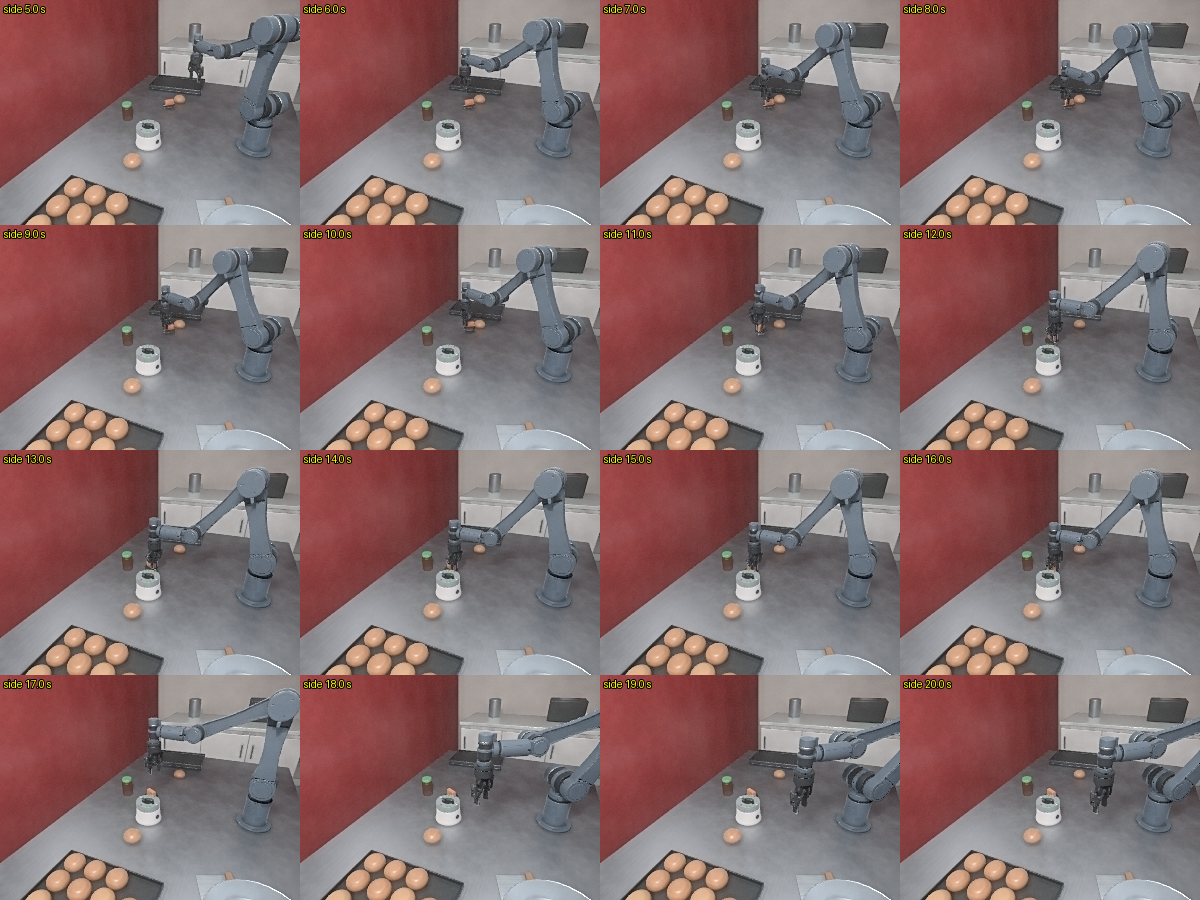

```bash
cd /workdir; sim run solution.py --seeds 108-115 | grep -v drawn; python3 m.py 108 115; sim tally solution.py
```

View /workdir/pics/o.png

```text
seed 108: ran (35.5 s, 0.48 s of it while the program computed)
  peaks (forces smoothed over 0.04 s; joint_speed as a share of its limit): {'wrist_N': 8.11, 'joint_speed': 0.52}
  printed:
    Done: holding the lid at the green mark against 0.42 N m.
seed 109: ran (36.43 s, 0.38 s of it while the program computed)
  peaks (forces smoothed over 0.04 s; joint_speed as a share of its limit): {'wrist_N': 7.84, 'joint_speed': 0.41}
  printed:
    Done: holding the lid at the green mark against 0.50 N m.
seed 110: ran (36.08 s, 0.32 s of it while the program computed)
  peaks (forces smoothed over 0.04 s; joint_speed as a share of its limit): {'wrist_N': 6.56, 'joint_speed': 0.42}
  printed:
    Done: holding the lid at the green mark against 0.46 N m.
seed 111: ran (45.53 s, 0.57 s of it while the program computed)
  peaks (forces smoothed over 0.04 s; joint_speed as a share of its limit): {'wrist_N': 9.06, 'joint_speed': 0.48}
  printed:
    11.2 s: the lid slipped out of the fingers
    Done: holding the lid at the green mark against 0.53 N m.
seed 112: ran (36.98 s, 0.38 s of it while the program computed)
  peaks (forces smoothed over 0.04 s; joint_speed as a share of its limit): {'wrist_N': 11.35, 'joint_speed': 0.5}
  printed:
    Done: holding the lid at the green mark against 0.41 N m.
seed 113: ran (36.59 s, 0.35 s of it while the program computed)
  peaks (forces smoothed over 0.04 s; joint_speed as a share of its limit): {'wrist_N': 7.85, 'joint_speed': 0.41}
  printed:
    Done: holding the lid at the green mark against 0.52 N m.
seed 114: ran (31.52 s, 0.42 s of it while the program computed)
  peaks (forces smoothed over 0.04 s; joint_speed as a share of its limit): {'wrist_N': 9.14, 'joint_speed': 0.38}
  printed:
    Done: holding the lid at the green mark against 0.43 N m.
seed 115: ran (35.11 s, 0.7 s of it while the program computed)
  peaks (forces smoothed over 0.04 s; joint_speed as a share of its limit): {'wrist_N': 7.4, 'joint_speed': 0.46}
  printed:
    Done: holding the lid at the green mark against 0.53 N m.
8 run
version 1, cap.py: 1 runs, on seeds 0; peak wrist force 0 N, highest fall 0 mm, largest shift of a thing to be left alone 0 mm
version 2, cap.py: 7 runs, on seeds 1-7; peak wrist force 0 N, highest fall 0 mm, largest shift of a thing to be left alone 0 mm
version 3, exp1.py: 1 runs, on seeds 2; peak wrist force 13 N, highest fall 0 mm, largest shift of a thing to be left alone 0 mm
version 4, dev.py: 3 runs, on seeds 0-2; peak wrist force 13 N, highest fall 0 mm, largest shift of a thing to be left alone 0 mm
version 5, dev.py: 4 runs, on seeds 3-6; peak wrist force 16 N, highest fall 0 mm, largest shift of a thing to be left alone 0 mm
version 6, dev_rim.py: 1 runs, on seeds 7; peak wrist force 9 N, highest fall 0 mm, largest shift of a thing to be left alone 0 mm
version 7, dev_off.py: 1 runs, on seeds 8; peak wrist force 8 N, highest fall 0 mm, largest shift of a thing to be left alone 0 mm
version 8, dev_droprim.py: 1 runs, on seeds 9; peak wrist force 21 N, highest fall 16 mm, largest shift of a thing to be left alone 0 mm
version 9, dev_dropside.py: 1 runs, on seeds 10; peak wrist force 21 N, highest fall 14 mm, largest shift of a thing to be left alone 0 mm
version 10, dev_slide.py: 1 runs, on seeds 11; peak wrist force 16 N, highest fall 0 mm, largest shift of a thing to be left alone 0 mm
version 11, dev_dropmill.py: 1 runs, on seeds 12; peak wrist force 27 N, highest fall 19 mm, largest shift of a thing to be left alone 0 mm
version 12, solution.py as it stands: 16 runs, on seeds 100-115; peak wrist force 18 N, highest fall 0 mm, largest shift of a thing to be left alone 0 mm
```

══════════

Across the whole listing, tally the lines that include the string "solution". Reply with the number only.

2